Black History Month was previously known as African American History Month, which grew out of “Negro History Week.”  The latter was the brainchild of noted historian Carter G. Woodson and other prominent African Americans.  Dr. Woodson, whose parents had been enslaved, was one of the first Black scholars to earn a PhD from Harvard. Later, as a dean of Howard University, a historically Black institution in Washington, D.C., he was dismayed to find that sitting academics were ignoring Black history and the contributions of Black people to American life. So Woodson established the first Negro History week in 1926. Since 1976, every U.S. president has officially designated the month of February as Black History Month.

The histories of white and black Americans are clearly intertwined and interdependent.  Many Americans are not aware that when the slave Nat Turner staged the rebellion of enslaved Virginians in Southampton County, Virginia, in August 1831, Black Africans had already been enslaved in America since 1619; some 200 years before Nat Turner.  The point here is that Blacks were enslaved in America for 246 years, but have only been constitutionally free for 157 years.  As a physician now witnessing the sometimes-racial tensions that occasionally reignite in America, I am reminded that, gestationally speaking, America is still new to its concepts of freedom for everyone.  Many of us would like to believe slavery occurred in the long-ago era of a lesser nation (only 34 American States existed at the start of the Civil War), but our historical timeline indicates that even now we Americans are still newborns to freedom.

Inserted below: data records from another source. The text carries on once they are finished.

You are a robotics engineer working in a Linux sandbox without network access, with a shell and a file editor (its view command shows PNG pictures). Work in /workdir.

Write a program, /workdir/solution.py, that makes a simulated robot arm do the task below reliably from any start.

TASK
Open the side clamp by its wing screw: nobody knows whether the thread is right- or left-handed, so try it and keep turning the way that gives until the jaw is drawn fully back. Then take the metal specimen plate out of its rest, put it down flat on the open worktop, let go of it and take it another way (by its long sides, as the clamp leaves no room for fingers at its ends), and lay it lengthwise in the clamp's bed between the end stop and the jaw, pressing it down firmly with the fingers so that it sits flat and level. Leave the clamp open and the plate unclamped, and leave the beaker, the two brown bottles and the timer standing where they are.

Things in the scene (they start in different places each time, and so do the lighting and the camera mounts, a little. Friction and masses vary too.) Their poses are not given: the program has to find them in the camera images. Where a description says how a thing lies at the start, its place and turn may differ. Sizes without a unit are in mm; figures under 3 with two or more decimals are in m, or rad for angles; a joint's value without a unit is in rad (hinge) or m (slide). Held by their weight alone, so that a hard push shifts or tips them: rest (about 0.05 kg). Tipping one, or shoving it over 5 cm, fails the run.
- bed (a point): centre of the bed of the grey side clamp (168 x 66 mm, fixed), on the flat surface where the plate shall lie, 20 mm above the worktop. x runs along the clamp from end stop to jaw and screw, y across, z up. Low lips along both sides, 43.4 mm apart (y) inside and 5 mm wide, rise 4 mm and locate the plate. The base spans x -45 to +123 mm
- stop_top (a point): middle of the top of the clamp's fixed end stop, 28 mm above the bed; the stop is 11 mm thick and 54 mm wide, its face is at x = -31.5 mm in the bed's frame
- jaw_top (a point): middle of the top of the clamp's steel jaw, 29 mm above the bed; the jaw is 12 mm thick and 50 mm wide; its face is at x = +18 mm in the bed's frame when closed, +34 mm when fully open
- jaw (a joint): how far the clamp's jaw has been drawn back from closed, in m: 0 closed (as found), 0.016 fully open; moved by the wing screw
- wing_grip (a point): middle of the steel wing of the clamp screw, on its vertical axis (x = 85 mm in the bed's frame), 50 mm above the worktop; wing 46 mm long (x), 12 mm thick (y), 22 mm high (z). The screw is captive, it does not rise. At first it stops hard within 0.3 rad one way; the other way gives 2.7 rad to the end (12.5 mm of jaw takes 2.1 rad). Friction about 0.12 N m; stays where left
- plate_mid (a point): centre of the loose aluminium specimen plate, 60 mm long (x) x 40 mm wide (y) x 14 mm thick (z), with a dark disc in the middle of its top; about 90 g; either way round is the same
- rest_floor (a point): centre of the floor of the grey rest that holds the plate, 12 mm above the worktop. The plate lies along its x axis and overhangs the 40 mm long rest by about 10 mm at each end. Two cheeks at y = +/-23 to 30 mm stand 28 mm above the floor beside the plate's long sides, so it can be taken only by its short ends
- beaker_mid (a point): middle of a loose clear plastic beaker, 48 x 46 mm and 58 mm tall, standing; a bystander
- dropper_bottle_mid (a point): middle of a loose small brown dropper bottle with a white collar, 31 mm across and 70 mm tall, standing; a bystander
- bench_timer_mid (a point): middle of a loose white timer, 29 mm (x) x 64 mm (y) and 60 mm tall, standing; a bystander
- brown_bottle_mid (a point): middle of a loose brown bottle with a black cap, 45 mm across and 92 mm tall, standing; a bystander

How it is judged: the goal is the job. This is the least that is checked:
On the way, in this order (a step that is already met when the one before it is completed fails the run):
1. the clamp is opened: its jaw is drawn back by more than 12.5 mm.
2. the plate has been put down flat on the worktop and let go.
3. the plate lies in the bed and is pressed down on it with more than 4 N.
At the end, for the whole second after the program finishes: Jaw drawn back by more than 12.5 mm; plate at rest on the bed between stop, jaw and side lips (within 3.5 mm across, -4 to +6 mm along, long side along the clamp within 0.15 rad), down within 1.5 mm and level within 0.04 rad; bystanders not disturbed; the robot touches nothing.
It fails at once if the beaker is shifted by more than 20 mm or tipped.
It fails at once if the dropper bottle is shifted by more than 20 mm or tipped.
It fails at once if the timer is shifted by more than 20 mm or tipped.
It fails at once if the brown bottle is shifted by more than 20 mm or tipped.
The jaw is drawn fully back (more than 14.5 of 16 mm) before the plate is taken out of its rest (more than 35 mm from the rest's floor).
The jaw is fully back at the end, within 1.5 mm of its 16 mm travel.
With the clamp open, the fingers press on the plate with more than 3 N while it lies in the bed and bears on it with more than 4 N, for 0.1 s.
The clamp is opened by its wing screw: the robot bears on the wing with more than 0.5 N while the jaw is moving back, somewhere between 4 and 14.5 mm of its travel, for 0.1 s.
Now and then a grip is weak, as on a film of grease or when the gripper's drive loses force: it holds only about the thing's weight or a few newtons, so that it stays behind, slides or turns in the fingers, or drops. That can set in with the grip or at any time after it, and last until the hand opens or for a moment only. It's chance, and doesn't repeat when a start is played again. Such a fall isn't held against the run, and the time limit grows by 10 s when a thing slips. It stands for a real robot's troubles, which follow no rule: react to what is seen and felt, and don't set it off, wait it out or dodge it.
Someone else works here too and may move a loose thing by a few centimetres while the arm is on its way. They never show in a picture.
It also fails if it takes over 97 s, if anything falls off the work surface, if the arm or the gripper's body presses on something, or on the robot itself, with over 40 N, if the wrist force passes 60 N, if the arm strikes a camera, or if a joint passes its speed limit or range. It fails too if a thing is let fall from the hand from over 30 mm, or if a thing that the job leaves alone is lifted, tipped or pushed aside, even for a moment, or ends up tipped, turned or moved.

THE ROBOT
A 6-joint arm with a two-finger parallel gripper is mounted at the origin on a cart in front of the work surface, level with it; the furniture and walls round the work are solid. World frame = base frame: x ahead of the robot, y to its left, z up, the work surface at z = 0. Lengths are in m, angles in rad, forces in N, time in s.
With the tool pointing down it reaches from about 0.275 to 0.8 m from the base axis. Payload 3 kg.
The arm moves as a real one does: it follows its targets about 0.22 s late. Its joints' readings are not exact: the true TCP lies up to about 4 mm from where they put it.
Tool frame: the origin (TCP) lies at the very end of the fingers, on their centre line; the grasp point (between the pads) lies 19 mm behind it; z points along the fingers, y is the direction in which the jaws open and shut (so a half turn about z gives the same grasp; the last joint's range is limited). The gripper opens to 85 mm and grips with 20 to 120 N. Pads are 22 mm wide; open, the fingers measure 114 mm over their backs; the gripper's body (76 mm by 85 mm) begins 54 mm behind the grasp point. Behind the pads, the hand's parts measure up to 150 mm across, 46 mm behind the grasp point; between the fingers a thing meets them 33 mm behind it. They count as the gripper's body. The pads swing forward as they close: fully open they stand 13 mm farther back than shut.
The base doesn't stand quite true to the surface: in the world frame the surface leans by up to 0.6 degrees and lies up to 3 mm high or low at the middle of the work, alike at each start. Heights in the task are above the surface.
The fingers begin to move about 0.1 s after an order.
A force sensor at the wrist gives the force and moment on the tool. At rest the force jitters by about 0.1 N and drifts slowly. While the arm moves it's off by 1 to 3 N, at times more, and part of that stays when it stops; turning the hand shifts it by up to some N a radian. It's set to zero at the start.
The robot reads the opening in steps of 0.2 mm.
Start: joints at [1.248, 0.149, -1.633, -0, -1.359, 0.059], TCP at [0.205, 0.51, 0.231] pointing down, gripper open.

So, in the context of America’s history, it was not that long ago that Harriett Tubman was born into slavery, suffered whippings at the hands of her enslavers, later escaped and subsequently made some 13 missions to rescue approximately 70 more enslaved people.  She accomplished this via a network of both white and black antislavery activists following passage of the Fugitive Slave Act in 1850.

Last month we celebrated Rev. Dr. Martin Luther King, Jr., and his many contributions as one of the most visible spokespersons of the Civil Rights (and Human Rights) Movement and for his advocacy for equality and voting rights throughout the late 1950s and 1960s.  This movement had to overcome unspeakable cruelty, hate, and frequent violence including the death of many Black leaders such as Malcolm X, other supporters of the movement, and Dr. King’s own tragic and untimely assassination in 1968. Nevertheless, even Dr. King’s efforts still accelerated some healing for all Americans from racism.  For instance, I recently saw that some 15% of marriages in America are now interracial, which is fascinating considering that it was only 53 years ago that Chief Justice Earl Warren wrote that the freedom to marry outside one’s race cannot be infringed upon by the State (Loving v. Virginia).  I can’t imagine such a statistic ever occurring without the Civil Rights Movement, and so suggest that we all have reason to be encouraged by the gradual progressions of race relations in America.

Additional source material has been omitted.